AGORA: Assembly Guided by Optical Restriction Alignment
1 Center for Bioinformatics and Computational Biology, University of Maryland-College Park, College Park, MD, USA
2 Laboratory for Molecular and Computational Genomics, University of Wisconsin-Madison, Madison, WI, USA
3 Laboratory of Genetics, University of Wisconsin-Madison, Madison, WI, USA
4 Department of Chemistry, University of Wisconsin-Madison, Madison, WI, USA
5 Applied Mathematics and Scientific Computation Program, University of Maryland-College Park, College Park, MD, USA
6 Department of Computer Science, and Lewis-Sigler Institute for Integrative Genomics, Princeton University, Princeton, NJ, USA
Citation and License
BMC Bioinformatics 2012, 13:189 doi:10.1186/1471-2105-13-189Published: 2 August 2012
Genome assembly is difficult due to repeated sequences within the genome, which create ambiguities and cause the final assembly to be broken up into many separate sequences (contigs). Long range linking information, such as mate-pairs or mapping data, is necessary to help assembly software resolve repeats, thereby leading to a more complete reconstruction of genomes. Prior work has used optical maps for validating assemblies and scaffolding contigs, after an initial assembly has been produced.

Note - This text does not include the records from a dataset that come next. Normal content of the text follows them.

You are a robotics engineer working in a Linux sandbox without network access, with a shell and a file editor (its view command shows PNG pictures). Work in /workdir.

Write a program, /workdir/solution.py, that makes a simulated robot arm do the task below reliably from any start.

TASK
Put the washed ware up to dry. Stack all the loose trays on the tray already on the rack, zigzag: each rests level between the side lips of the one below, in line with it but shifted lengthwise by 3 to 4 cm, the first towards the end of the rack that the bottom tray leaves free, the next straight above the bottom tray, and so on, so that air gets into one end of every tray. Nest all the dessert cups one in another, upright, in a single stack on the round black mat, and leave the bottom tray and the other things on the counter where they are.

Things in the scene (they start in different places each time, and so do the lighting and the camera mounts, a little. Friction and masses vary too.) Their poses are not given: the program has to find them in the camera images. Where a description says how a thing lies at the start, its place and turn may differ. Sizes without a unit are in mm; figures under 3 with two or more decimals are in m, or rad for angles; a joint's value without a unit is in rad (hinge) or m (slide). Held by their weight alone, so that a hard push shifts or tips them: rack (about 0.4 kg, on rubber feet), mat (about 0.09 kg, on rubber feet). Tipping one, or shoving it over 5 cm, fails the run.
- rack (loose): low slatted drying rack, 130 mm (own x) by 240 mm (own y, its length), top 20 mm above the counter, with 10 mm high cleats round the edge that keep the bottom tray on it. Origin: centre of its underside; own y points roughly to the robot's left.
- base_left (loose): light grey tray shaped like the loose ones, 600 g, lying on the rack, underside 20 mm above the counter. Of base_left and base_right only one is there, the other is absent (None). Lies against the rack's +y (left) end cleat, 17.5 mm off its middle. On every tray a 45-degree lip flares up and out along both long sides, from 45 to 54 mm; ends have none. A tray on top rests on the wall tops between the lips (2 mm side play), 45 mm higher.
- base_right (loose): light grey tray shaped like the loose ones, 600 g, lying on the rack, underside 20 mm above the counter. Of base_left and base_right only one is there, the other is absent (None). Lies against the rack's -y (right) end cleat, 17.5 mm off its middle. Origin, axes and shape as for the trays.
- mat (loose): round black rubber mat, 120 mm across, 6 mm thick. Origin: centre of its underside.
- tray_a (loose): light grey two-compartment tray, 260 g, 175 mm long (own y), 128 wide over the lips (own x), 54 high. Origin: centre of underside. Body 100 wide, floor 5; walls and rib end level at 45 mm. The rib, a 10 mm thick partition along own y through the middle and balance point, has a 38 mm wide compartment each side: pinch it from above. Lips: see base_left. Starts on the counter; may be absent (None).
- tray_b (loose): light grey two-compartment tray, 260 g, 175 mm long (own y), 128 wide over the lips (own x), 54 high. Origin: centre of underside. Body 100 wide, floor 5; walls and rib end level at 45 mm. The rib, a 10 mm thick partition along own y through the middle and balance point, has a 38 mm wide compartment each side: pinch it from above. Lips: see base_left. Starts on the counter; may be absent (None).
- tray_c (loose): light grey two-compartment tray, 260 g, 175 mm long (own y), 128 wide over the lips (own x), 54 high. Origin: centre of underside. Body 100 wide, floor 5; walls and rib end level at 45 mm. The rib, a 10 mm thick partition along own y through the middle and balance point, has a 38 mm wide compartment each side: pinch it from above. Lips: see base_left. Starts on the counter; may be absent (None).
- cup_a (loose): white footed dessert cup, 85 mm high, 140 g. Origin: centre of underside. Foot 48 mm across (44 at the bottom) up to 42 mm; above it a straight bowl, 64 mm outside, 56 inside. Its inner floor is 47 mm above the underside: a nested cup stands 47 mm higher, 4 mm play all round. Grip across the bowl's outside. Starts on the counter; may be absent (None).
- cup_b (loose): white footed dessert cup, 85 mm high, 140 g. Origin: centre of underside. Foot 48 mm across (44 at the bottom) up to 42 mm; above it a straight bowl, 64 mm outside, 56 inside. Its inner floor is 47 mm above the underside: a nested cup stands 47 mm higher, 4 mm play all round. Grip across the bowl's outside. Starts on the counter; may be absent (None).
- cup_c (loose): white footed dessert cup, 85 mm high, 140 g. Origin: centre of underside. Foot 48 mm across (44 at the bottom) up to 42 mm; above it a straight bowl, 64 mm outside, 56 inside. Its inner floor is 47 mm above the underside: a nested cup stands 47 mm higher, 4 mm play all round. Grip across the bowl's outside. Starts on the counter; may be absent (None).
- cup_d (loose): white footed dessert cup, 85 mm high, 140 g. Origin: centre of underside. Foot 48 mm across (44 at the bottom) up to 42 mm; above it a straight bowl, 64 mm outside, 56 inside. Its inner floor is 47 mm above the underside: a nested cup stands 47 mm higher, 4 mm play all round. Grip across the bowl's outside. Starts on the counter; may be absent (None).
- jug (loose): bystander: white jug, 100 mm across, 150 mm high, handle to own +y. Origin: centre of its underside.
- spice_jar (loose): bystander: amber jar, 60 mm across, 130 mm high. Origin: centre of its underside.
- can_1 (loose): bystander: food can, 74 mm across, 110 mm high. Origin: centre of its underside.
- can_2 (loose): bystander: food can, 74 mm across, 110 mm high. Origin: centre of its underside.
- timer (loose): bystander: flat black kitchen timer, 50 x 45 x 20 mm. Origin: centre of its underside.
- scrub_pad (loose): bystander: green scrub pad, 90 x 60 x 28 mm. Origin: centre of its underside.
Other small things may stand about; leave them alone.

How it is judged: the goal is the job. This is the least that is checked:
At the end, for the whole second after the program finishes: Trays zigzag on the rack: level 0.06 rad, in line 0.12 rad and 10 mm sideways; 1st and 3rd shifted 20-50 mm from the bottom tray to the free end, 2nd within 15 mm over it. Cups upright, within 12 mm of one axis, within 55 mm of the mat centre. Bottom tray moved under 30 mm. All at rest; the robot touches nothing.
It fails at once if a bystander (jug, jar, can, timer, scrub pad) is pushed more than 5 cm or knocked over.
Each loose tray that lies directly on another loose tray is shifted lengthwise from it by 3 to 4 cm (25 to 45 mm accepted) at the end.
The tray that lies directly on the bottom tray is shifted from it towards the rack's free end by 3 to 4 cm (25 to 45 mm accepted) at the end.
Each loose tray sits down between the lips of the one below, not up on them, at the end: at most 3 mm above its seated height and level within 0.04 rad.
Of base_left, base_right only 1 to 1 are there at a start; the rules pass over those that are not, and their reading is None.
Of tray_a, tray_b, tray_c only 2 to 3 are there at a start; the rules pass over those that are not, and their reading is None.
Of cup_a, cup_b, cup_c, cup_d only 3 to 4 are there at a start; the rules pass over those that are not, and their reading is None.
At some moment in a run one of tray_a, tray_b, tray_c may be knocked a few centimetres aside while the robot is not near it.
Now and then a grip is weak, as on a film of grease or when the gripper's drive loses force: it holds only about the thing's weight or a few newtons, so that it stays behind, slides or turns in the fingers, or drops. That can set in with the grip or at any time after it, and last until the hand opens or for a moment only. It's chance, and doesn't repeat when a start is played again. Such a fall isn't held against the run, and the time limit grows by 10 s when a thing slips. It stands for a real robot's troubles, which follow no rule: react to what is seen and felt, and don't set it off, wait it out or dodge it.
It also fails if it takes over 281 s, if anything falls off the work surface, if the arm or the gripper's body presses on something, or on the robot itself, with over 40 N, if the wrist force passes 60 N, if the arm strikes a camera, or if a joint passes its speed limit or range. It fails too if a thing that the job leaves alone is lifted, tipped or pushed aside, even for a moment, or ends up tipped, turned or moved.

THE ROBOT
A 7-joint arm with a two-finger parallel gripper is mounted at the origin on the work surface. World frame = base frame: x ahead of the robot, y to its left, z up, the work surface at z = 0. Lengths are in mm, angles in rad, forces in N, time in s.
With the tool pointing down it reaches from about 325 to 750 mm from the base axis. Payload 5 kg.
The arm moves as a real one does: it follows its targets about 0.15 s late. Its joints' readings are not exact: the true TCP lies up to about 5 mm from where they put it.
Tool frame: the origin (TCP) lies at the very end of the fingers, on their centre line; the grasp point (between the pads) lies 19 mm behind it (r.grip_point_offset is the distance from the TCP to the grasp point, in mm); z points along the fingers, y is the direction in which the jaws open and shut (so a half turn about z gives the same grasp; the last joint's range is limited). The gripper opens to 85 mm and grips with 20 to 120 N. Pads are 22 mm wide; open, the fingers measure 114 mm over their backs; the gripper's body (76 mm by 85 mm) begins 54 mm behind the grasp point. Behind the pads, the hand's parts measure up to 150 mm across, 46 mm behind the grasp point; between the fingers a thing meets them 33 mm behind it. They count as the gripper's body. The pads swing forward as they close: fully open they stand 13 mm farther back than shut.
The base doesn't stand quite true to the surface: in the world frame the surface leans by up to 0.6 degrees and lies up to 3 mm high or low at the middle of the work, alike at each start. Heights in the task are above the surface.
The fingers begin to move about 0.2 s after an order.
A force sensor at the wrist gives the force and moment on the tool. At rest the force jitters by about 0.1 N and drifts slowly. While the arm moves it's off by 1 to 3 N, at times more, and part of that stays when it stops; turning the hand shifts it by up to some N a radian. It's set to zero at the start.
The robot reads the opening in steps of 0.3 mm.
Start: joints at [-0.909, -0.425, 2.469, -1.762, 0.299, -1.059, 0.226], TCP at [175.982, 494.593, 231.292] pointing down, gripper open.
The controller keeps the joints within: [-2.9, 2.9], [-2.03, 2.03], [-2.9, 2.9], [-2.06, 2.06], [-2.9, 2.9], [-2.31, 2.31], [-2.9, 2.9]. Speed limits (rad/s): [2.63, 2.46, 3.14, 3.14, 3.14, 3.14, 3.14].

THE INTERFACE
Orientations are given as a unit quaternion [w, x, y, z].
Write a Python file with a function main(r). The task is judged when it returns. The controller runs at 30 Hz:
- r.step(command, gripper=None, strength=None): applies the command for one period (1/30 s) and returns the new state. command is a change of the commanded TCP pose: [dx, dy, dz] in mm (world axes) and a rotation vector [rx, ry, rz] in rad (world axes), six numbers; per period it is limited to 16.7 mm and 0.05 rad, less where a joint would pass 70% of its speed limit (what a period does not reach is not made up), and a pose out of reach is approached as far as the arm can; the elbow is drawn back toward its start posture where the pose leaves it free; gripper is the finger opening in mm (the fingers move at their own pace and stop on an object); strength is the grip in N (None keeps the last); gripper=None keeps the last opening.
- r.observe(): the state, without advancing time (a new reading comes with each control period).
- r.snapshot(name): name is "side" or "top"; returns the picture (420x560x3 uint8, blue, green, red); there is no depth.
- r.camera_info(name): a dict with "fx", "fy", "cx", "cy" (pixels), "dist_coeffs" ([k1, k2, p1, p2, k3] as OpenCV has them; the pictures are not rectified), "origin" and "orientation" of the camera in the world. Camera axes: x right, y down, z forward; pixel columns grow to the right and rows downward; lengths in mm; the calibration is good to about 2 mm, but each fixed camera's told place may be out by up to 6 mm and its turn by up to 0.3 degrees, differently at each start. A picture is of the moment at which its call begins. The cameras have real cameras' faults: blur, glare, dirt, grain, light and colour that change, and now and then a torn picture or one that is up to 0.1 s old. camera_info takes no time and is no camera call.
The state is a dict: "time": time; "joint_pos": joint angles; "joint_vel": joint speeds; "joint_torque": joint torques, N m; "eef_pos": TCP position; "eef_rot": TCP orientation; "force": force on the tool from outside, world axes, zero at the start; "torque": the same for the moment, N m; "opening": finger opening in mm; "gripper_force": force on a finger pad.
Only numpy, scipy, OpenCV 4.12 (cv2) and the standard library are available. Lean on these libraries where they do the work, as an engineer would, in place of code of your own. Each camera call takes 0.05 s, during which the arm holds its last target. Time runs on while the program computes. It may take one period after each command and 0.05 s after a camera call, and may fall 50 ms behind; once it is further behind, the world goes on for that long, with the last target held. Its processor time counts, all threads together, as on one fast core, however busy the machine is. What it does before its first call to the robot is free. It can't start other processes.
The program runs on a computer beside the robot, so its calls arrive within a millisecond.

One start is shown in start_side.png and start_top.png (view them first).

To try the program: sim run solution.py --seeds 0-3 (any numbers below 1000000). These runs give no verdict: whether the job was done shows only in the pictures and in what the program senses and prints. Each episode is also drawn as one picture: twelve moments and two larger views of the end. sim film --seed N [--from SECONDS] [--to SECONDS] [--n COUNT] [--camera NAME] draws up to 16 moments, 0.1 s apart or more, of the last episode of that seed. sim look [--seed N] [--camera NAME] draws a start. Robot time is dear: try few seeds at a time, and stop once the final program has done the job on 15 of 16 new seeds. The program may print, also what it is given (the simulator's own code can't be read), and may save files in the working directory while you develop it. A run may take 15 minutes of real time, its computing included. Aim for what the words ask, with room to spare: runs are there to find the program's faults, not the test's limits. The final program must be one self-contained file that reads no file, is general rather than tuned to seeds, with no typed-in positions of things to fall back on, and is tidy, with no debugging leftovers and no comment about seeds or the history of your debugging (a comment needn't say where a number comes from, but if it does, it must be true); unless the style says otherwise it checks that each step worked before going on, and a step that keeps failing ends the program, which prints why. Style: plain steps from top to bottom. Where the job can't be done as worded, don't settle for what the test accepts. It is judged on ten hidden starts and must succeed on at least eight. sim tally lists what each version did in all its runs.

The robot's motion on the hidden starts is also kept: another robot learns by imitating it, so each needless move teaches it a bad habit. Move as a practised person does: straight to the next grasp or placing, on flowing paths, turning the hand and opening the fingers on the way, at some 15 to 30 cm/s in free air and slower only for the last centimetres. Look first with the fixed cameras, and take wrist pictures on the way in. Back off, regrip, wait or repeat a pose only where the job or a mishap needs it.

However, optical maps have not previously been used within the genome assembly process. Here, we use optical map information within the popular de Bruijn graph assembly paradigm to eliminate paths in the de Bruijn graph which are not consistent with the optical map and help determine the correct reconstruction of the genome.
We developed a new algorithm called AGORA: Assembly Guided by Optical Restriction Alignment. AGORA is the first algorithm to use optical map information directly within the de Bruijn graph framework to help produce an accurate assembly of a genome that is consistent with the optical map information provided. Our simulations on bacterial genomes show that AGORA is effective at producing assemblies closely matching the reference sequences.
Additionally, we show that noise in the optical map can have a strong impact on the final assembly quality for some complex genomes, and we also measure how various characteristics of the starting de Bruijn graph may impact the quality of the final assembly. Lastly, we show that a proper choice of restriction enzyme for the optical map may substantially improve the quality of the final assembly.
Our work shows that optical maps can be used effectively to assemble genomes within the de Bruijn graph assembly framework. Our experiments also provide insights into the characteristics of the mapping data that most affect the performance of our algorithm, indicating the potential benefit of more accurate optical mapping technologies, such as nano-coding.